In the early 1950s, Dr. Kabat began his pioneering work on the dextran-antidextran system by analyzing allergic reactions to dextrans used as blood expanders. After demonstrating that the hypersensitivity reactions were indeed directed at dextran carbohydrate, and not, as previously assumed, at protein contaminants, he recognized the importance of using single structurally well-defined molecules for analysis of antigenic determinants and antibody specificity. His studies led him to conclude that antibodies against dextran could recognize structures as small as di- and trisaccharides, and as large as a hexasaccharide. He also suggested, based on studies of linear and branching dextrans, that some antibody combining sites were cavities that recognized the terminal nonreducing ends of carbohydrate chains, and other antibody binding sites were grooves, which permitted them to bind to internal structures of extended carbohydrate structures. These predictions, based on studies of heterogeneous polyclonal antibodies, were verified by his subsequent studies of monoclonal antibodies, and by crystallographic studies performed by other scientists several decades later. He garnered a wealth of information on antibody responses from his studies of the dextran-antidextran and blood group systems.

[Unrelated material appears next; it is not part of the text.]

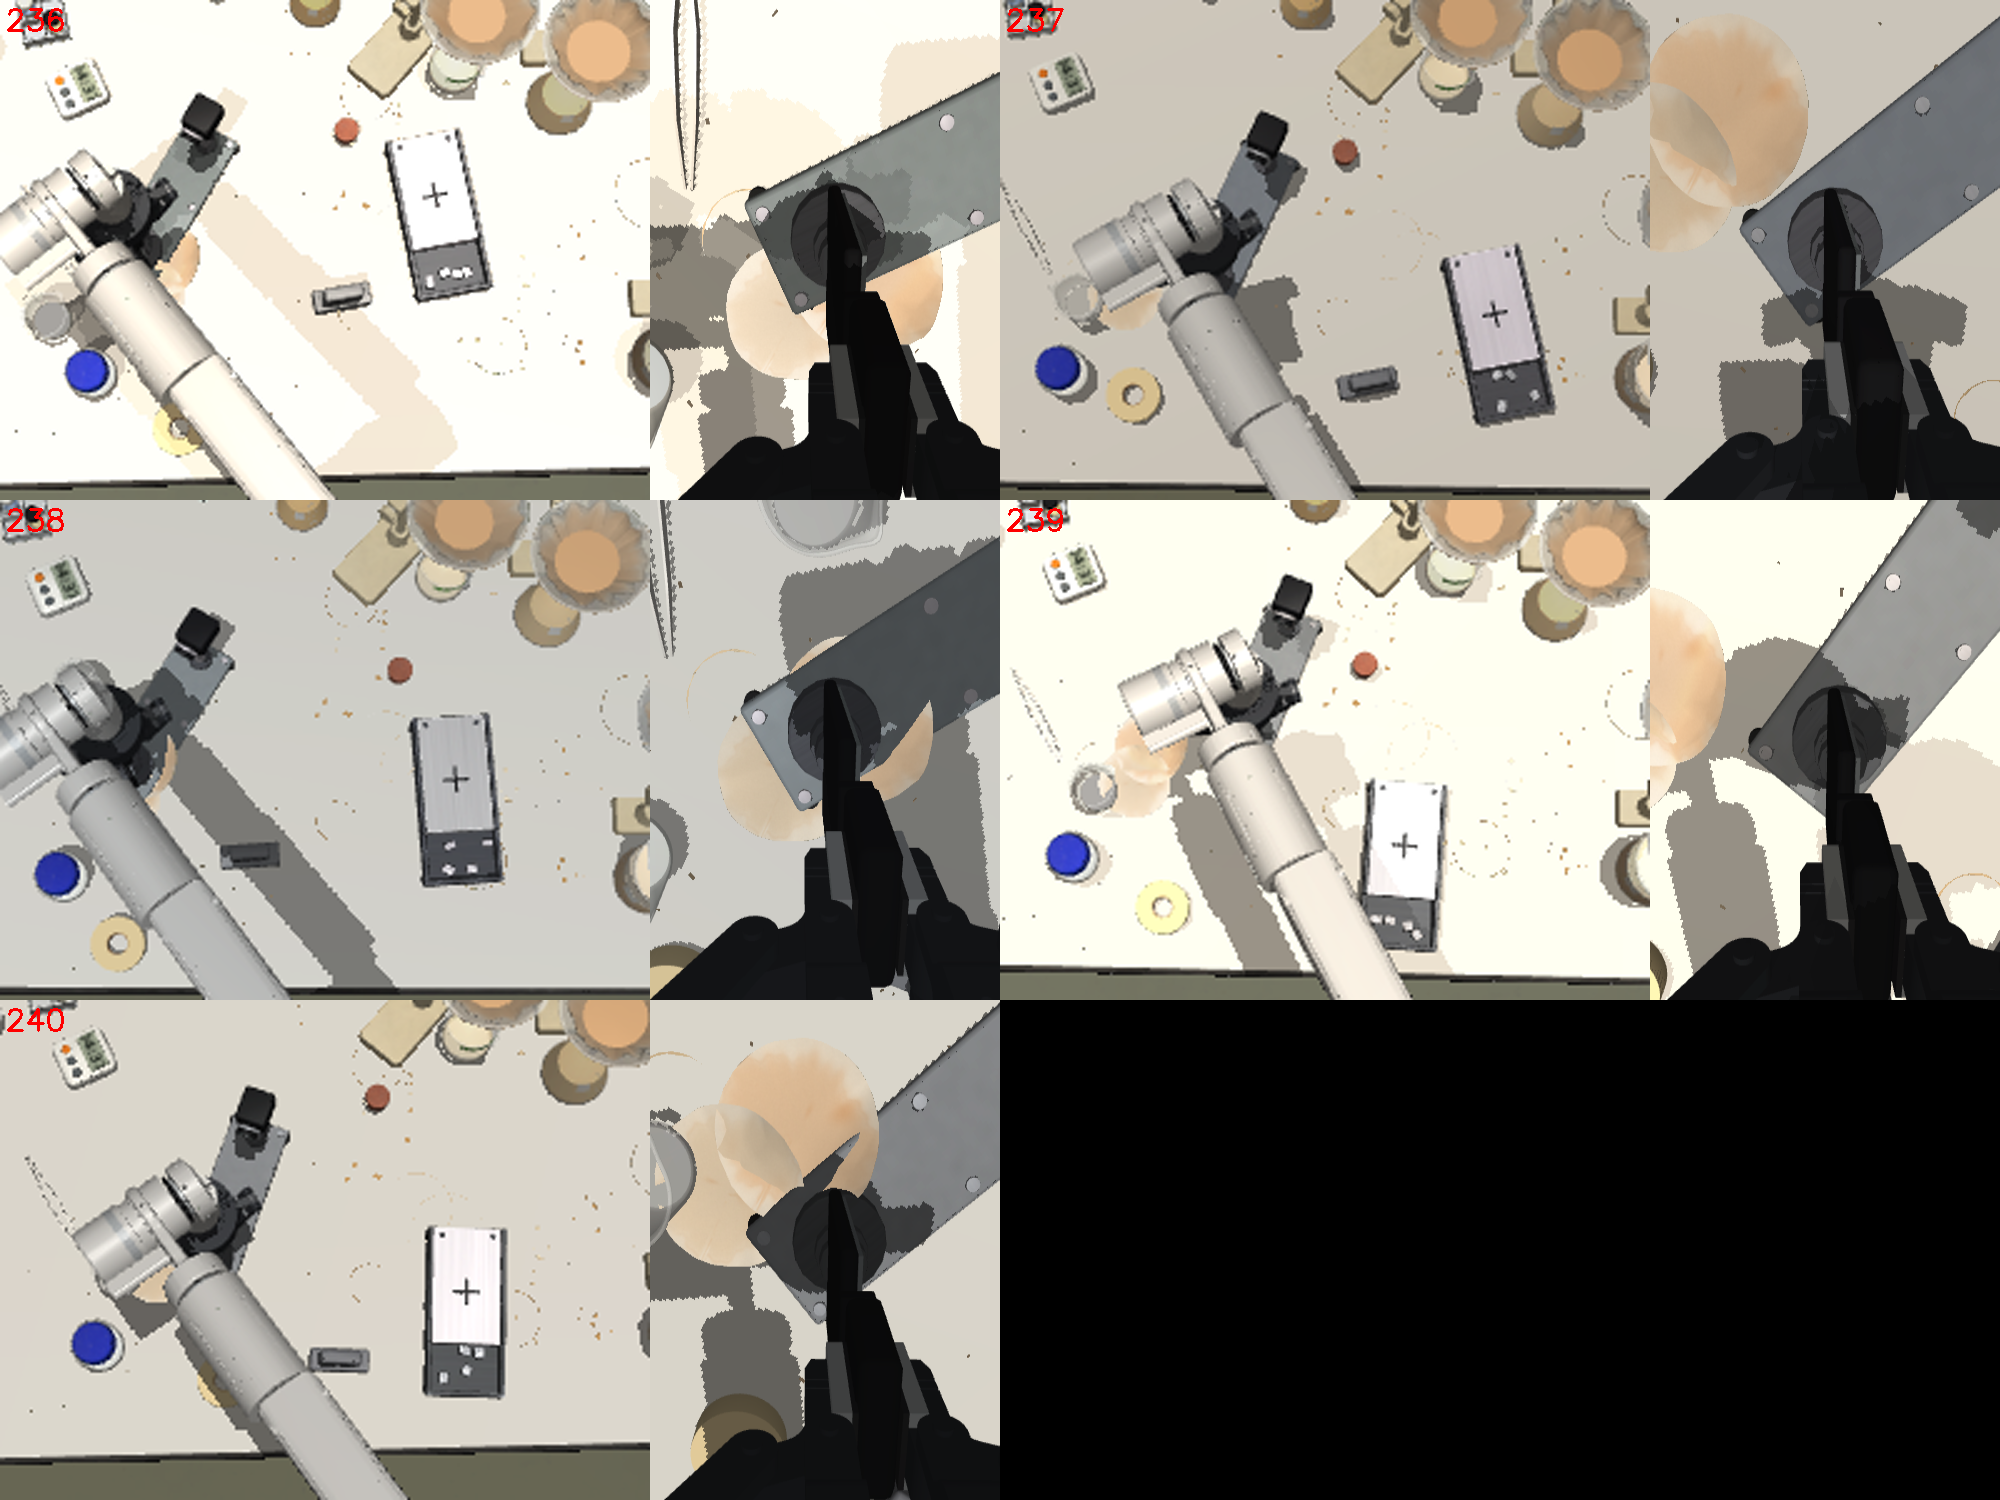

His analytic skills came to the forefront in the 1970s when, as a consequence of the analysis of the peptide sequence of a large number of Ig molecules, he recognized the existence of hypervariable and framework regions in the V region domain of the Ig molecule. Moreover, he suggested that these two different types of residues in the V region subserved different functions and that the framework regions were involved in three-dimensional folding, whereas the hypervariable regions were intimately involved in the antibody-binding site or complementarity-determining regions. Affinity labeling and x-ray crystallographic studies have confirmed many of his earlier predictions.

Scientists and students came from all over the world to work with Dr. Kabat, and many people who trained with him became leaders in glycobiology and immunology. His passion for science, integrity, and high standards made him a demanding taskmaster, and his critiques of experimental data could be unsparing. His former trainees enjoyed getting together at international meetings to reminisce about their experiences in his laboratory and what it meant to be “Kabatized.” Kabat’s wonderful sense of humor and his talent as a raconteur leavened the serious atmosphere of the laboratory. Scientists who trained in his laboratory carried with them a model of how science should be performed, and his trainees maintained enduring personal and professional relationships with him.

His scientific accomplishments were recognized by awards and honorary degrees too numerous to list. Among these awards were election to the National Academy of Sciences, the Louisa Gross Hurwitz Prize from Columbia University, which he shared with Dr. Heidelberger and Dr. Henry Kunkel, and the United States’ highest award for scientific achievement, the National Medal of Science. The scientific community has lost one of its greatest and most committed members. On behalf of all his former associates and colleagues, we would like to extend our sympathy to his family, and to celebrate with them a life of remarkable achievement.